Codex Security and the push from findings to fixes

The expansion of Daybreak centers on patch automation, running mainly through Codex Security — a tool that plugs into OpenAI’s Codex coding assistant to scan code, validate flaws and generate fixes for human review. Since a March preview, OpenAI said Codex Security has scanned more than 30 million commits across 30,000 codebases, with over 500,000 findings logged as fixed. OpenAI framed the effort as keeping humans in control while getting defensive tools to more organizations before attackers gain the same edge.

Patch the Planet, Trail of Bits and open-source maintenance

OpenAI launched a new open-source patching initiative, Patch the Planet, founded with Trail of Bits and others. The initiative aims Codex Security’s capabilities at open-source software by funding researchers to help maintainers fix bugs. More than 30 projects have signed up so far, the company said, including cURL, Go and Python. The program is explicitly intended to help maintainers move from vulnerability discovery to remediation.

Partner program: CrowdStrike, Sophos and Fortinet

OpenAI opened a partner program that lets security vendors build its models into their products. The company named CrowdStrike, Sophos and Fortinet among partners that can integrate the models. Separately, OpenAI said it had agreed cyber partnerships with several governments and would work with critical infrastructure operators. The firm also noted that its benchmark figures came from its own testing and that testing on real-world fixes was continuing.

What this means for security teams, open-source maintainers, and adversaries

  • Security teams and technologists: Organizations that gain access to GPT-5.5-Cyber and Codex Security stand to accelerate the conversion of vulnerability findings into proposed fixes, leveraging automated scanning and patch generation for human review.
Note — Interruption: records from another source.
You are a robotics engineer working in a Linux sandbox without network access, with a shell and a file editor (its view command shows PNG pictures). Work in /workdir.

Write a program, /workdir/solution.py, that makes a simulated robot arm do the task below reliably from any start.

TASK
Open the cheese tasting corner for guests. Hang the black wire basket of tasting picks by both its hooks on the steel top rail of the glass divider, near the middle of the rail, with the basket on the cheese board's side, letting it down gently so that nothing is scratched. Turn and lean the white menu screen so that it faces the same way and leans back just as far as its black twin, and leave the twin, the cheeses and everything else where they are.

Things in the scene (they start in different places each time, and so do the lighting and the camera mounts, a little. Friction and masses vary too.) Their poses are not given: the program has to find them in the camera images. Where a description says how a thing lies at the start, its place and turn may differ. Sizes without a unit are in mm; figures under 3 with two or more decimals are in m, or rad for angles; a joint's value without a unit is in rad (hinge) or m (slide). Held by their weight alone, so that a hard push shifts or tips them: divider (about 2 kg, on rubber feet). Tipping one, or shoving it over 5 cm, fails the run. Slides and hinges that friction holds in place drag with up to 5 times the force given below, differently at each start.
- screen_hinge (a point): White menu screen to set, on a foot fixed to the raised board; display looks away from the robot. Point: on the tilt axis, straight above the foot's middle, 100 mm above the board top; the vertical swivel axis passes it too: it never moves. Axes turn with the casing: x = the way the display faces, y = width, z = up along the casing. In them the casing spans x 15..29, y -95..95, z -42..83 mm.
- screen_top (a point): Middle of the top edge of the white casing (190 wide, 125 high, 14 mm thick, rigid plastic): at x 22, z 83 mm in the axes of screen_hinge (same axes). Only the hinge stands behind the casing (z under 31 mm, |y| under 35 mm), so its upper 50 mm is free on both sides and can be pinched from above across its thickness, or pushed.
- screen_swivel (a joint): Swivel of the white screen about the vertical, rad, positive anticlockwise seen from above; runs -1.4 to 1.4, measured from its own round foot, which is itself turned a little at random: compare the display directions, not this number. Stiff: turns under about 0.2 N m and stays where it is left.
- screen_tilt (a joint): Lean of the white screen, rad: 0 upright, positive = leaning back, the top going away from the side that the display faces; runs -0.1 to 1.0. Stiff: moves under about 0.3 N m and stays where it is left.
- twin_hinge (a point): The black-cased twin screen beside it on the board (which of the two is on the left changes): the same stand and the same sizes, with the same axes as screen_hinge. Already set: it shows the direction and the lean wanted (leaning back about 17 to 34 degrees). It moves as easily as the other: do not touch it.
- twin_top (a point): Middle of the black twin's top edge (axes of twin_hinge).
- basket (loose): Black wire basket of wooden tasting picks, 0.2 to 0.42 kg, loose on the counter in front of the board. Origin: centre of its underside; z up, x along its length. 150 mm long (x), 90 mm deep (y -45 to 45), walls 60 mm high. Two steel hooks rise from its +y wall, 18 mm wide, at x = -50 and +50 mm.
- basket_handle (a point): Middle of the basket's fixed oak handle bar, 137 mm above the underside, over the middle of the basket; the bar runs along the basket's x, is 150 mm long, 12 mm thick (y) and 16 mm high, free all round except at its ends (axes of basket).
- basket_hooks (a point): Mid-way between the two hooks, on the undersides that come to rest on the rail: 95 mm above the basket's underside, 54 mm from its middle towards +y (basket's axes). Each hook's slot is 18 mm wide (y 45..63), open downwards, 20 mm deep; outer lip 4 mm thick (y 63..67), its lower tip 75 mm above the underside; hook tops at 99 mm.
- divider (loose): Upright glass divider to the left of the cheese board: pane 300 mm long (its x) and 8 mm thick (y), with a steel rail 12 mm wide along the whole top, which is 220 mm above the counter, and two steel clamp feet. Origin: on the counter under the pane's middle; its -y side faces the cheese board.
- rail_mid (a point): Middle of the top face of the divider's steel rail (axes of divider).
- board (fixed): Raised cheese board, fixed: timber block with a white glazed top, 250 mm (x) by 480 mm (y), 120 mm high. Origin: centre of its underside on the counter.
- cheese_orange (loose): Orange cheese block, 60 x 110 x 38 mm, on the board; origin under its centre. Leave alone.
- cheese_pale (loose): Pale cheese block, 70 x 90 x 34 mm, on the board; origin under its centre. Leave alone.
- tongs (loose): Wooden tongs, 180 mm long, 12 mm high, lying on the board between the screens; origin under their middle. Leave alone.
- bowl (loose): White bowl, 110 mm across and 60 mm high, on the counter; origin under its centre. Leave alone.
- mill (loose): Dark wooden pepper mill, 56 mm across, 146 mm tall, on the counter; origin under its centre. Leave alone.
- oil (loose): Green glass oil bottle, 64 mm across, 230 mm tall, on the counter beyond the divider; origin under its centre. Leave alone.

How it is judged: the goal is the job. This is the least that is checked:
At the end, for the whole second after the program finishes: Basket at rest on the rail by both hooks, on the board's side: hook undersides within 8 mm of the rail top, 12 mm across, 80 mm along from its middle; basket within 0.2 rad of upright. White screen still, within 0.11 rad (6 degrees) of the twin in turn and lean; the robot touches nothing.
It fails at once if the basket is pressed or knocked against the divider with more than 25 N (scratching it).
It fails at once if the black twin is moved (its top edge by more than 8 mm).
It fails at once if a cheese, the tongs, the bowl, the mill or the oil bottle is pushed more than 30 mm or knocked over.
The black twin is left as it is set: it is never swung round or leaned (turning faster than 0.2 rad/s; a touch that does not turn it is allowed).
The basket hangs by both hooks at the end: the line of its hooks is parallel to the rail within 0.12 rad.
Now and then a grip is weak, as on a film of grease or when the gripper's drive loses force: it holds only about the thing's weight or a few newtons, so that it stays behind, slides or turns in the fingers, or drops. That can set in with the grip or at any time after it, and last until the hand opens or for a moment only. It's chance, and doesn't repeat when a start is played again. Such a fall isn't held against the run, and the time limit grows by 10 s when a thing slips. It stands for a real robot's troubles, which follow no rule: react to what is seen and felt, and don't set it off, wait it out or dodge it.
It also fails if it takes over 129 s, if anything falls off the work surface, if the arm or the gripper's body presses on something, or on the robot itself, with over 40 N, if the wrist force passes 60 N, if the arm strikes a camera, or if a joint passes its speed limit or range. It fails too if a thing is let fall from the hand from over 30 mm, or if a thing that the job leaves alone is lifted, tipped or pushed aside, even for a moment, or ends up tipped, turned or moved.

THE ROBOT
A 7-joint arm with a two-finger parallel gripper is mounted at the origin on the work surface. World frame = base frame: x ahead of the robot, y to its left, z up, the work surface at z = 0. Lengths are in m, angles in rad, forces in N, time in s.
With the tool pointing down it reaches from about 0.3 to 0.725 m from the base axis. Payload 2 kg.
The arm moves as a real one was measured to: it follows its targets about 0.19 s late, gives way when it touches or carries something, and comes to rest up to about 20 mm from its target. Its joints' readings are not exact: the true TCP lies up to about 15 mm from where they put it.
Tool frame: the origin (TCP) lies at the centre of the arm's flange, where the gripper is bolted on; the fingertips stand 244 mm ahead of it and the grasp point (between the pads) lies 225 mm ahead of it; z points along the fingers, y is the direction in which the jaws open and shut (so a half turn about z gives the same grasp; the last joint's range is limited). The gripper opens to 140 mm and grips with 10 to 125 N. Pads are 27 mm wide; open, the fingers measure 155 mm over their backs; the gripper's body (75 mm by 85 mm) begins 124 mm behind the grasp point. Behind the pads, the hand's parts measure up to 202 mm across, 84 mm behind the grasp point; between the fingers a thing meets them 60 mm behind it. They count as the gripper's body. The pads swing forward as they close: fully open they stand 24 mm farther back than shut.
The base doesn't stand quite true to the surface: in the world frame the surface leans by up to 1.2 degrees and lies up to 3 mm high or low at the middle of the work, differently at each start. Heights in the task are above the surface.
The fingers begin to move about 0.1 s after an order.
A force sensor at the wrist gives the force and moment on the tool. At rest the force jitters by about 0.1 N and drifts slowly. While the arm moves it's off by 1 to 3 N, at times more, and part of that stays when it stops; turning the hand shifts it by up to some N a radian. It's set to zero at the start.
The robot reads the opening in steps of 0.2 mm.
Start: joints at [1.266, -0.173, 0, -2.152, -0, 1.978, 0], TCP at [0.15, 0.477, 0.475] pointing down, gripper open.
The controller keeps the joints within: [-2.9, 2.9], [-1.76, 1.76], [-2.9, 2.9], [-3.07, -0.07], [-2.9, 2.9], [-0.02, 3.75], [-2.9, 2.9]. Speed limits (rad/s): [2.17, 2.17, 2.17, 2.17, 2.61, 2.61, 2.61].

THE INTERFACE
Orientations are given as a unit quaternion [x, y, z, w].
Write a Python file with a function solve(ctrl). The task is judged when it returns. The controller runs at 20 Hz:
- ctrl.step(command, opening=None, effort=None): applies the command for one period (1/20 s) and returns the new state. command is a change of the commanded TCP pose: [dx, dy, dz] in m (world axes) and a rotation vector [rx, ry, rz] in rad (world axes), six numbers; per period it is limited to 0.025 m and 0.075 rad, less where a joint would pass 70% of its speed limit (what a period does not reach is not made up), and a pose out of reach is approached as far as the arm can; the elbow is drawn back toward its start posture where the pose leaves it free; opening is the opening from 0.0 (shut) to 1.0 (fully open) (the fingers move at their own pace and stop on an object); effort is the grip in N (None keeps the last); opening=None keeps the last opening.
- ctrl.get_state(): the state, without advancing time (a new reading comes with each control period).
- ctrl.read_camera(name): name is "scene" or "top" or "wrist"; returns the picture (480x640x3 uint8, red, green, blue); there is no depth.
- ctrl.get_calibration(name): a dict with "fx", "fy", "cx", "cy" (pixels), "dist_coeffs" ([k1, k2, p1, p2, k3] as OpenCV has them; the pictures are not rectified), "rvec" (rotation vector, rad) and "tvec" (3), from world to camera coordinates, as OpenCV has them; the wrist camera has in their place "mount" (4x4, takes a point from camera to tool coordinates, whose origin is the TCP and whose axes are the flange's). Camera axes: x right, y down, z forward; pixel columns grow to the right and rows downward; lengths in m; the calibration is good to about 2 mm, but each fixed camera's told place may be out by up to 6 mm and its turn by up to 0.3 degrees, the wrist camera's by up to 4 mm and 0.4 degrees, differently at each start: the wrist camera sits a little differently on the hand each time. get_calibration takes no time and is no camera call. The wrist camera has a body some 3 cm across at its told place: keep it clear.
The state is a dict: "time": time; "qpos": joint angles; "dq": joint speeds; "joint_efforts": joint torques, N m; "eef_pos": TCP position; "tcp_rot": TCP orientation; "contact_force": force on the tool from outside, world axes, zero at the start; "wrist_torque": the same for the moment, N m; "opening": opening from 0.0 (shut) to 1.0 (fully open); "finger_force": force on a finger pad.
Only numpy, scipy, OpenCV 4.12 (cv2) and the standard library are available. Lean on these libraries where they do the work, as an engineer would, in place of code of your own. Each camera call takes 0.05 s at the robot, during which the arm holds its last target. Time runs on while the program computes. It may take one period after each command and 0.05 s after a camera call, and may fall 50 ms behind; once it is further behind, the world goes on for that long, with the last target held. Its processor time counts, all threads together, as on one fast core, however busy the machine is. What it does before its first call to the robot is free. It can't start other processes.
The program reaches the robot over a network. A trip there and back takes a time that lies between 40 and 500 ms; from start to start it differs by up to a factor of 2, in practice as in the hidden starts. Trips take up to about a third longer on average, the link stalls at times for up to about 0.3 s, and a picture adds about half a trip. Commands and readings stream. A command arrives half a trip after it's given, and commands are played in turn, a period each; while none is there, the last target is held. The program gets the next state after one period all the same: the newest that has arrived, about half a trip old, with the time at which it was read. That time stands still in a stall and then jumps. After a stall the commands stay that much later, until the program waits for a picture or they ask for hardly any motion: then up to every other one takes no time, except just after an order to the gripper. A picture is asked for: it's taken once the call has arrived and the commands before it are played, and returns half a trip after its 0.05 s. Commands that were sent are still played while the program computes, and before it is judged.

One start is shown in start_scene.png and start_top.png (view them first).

However, OpenAI’s restricted-release and monitoring approach means broad access will be limited while the company manages the model’s offensive capabilities.
  • Open-source maintainers and funded researchers: Patch the Planet offers a direct channel of funding and tooling aimed at reducing the maintenance burden for widely used projects; more than 30 projects, including cURL, Go and Python, have already enrolled to receive help turning findings into fixes.
  • Adversaries and threat actors: OpenAI emphasized the defensive intent and controls around release, explicitly citing the model’s gains in exploit and PoC generation as reasons to gate access. The company framed its work as an effort to deliver defensive tools to organizations "before attackers gain the same edge."

OpenAI’s announcements present a software-security strategy as much about deployment controls as about capability: build stronger, faster patching tools, but limit distribution and monitor use because the same model skills that speed fixes can also speed offensive work. The firm’s own testing underpins the performance claims and the ongoing rollout — and a rival lab, Anthropic, launched a comparable bug-fixing program called Project Glasswing in April.

Whether restricted releases, partner integrations, and funded maintenance initiatives will shift the balance toward faster remediation at scale remains the immediate question open in the record OpenAI has supplied: the company says testing on real-world fixes is continuing, and its next steps will be watched closely by the defenders, maintainers and governments it has invited into the program.